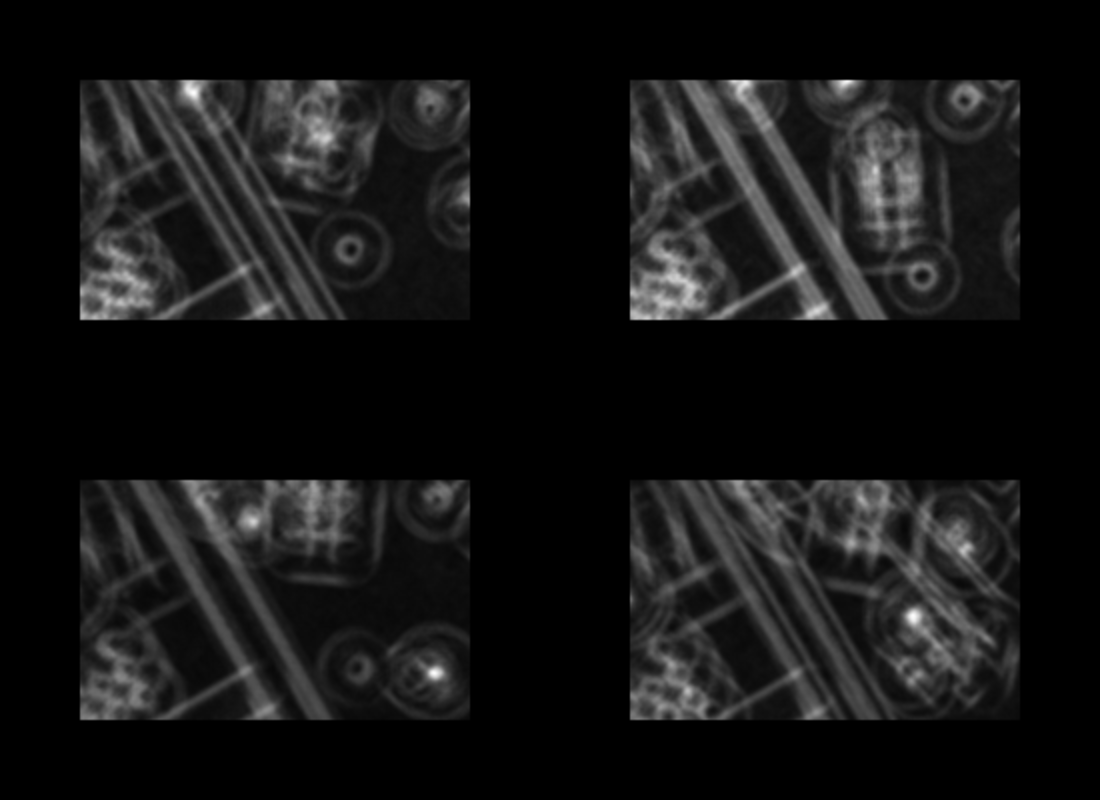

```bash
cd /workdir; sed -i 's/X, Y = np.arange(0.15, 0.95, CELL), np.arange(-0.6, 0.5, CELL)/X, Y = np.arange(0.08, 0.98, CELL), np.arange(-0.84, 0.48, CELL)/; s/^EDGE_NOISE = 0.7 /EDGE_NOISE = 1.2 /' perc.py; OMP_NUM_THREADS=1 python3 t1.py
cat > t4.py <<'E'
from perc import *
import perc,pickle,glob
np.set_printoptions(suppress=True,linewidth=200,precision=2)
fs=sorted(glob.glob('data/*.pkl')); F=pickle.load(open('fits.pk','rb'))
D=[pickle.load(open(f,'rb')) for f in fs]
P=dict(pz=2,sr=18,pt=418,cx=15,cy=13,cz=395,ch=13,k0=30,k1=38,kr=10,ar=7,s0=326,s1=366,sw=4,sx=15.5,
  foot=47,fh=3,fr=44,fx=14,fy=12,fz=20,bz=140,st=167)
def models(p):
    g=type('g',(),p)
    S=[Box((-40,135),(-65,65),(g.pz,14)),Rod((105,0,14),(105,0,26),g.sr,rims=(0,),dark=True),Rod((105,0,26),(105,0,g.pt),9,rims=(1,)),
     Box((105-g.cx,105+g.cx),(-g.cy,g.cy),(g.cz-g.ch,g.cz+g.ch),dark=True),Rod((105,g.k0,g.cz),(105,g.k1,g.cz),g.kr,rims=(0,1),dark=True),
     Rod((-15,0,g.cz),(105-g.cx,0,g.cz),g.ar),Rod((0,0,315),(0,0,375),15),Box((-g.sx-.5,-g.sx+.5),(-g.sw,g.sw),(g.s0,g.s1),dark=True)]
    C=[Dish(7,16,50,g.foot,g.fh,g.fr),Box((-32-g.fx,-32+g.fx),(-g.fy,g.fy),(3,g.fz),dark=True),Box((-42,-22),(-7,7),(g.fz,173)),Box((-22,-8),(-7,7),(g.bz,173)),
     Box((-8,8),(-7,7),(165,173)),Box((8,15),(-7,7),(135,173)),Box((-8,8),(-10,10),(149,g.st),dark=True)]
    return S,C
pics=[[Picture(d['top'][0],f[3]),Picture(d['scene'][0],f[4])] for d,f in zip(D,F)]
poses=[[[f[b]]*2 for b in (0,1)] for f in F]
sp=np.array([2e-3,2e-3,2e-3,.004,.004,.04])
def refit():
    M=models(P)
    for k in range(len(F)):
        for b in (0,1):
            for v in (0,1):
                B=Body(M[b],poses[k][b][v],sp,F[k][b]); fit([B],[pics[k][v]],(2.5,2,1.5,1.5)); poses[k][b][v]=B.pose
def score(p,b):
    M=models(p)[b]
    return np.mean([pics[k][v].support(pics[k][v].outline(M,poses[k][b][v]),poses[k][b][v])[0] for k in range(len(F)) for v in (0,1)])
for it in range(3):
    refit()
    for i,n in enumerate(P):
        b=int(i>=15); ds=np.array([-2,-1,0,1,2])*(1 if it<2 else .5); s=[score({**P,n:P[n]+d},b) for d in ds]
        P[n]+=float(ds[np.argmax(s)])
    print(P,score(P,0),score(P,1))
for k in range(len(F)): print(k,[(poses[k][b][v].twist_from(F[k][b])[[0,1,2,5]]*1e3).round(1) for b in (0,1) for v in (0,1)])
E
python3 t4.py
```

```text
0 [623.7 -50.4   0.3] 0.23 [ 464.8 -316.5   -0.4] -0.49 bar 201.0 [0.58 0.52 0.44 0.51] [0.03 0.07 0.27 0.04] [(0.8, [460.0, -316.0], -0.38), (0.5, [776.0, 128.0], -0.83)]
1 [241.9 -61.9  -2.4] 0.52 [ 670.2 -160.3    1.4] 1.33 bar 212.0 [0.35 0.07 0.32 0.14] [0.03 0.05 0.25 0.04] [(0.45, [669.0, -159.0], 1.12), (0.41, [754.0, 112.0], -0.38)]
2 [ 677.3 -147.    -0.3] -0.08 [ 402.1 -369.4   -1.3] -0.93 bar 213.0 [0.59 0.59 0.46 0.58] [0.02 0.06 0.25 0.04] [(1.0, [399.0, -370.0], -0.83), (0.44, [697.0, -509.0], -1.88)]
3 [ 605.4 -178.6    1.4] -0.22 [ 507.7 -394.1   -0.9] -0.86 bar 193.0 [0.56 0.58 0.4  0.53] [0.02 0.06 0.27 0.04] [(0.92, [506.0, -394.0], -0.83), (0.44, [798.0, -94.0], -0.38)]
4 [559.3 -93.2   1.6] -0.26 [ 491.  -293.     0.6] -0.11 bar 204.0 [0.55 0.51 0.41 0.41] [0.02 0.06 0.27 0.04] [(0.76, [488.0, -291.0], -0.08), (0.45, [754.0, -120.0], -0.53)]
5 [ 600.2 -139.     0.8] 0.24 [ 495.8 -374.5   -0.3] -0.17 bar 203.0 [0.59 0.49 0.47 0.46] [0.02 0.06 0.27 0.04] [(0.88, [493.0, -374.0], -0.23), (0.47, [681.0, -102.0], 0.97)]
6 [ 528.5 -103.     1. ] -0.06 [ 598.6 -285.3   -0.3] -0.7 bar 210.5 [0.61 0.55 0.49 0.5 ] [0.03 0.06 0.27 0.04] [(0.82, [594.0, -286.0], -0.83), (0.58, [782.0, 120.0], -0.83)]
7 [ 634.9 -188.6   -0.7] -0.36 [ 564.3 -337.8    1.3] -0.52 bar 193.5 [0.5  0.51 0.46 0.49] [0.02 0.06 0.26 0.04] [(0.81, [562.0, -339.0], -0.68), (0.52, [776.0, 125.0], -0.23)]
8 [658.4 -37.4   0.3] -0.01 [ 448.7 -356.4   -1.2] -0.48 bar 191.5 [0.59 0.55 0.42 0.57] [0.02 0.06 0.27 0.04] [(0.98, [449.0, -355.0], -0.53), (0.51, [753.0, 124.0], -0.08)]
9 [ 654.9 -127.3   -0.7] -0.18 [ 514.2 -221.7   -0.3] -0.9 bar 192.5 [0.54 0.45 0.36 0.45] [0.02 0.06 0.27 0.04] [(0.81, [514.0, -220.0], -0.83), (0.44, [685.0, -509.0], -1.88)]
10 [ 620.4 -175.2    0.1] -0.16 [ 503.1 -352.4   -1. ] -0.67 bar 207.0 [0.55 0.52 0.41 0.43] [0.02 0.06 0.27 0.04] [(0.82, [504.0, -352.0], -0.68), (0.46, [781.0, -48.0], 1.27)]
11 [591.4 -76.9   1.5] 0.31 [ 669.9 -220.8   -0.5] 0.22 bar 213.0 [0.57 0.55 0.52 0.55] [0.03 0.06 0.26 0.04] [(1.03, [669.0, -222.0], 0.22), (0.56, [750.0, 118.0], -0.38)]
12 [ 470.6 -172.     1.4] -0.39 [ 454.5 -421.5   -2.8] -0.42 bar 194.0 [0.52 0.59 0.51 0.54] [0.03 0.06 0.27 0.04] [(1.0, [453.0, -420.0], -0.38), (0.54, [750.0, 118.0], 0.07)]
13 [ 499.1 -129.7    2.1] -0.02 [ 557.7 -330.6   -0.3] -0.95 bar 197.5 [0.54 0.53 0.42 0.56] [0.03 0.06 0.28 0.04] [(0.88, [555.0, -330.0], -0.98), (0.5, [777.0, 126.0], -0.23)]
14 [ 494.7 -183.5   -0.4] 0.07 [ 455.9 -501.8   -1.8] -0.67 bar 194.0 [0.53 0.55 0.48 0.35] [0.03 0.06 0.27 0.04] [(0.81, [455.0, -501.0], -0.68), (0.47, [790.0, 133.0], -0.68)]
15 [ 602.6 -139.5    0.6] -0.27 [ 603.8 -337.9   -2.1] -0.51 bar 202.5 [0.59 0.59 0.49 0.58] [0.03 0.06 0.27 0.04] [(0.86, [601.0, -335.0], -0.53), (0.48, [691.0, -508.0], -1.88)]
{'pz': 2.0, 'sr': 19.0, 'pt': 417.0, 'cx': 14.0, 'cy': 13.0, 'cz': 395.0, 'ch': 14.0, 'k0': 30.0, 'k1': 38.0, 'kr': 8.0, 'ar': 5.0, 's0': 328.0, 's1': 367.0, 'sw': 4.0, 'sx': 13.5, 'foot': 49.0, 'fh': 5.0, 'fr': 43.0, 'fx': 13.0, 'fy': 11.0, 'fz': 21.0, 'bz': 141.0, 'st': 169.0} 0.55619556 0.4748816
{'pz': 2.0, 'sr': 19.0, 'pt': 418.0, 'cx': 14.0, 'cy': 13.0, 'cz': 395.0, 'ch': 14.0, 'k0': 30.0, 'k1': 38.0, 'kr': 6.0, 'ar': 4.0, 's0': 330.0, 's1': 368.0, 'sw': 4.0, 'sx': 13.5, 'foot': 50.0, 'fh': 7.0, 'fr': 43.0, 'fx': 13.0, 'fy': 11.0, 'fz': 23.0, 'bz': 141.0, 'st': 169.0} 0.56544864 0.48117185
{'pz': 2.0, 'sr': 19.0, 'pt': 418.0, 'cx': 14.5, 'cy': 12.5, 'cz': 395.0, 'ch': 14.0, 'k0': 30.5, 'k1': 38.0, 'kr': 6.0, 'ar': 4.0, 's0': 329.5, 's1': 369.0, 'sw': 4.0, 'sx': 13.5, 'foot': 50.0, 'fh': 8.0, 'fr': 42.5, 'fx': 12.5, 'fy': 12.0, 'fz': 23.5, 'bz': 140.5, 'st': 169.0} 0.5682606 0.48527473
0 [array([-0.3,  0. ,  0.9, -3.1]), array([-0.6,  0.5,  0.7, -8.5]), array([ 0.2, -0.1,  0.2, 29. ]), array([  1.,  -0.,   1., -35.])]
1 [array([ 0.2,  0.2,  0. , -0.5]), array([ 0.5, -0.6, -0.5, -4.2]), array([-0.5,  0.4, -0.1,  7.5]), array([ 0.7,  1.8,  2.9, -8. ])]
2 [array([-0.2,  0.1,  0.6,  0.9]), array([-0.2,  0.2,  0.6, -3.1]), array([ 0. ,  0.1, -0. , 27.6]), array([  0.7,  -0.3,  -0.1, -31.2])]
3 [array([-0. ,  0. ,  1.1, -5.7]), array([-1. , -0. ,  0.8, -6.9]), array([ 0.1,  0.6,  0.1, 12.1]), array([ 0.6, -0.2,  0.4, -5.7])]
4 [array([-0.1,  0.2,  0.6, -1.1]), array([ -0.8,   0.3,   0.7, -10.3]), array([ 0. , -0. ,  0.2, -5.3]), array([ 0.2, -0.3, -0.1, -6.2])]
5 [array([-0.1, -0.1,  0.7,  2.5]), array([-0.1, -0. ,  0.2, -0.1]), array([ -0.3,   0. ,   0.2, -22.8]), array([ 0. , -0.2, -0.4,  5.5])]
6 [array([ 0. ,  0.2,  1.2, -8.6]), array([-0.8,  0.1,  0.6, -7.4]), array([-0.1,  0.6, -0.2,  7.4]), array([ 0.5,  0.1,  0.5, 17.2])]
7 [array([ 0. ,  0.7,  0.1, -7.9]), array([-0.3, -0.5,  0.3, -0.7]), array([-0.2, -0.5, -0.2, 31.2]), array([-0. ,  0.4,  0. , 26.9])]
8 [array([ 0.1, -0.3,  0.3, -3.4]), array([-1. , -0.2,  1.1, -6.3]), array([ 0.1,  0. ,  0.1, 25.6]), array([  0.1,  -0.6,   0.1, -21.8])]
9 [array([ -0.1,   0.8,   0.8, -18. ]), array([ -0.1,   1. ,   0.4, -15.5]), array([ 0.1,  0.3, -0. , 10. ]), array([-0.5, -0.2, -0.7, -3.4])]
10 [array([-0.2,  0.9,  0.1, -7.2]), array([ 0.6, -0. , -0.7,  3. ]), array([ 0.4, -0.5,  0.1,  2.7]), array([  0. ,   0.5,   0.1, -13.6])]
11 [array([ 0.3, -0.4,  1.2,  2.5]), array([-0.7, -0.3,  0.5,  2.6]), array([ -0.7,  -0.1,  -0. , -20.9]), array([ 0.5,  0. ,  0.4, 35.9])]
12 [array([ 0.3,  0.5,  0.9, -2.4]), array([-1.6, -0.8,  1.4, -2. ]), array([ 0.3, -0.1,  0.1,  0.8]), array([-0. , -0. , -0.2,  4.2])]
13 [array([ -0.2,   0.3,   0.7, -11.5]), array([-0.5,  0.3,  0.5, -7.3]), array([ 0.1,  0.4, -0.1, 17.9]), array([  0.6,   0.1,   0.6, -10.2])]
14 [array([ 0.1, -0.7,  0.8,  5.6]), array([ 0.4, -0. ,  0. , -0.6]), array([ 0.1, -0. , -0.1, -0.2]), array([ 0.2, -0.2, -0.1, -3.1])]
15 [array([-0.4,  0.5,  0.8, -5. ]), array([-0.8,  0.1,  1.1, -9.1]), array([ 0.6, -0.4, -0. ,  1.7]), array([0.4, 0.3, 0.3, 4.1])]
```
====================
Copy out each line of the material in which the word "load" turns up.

fs=sorted(glob.glob('data/*.pkl')); F=pickle.load(open('fits.pk','rb'))
D=[pickle.load(open(f,'rb')) for f in fs]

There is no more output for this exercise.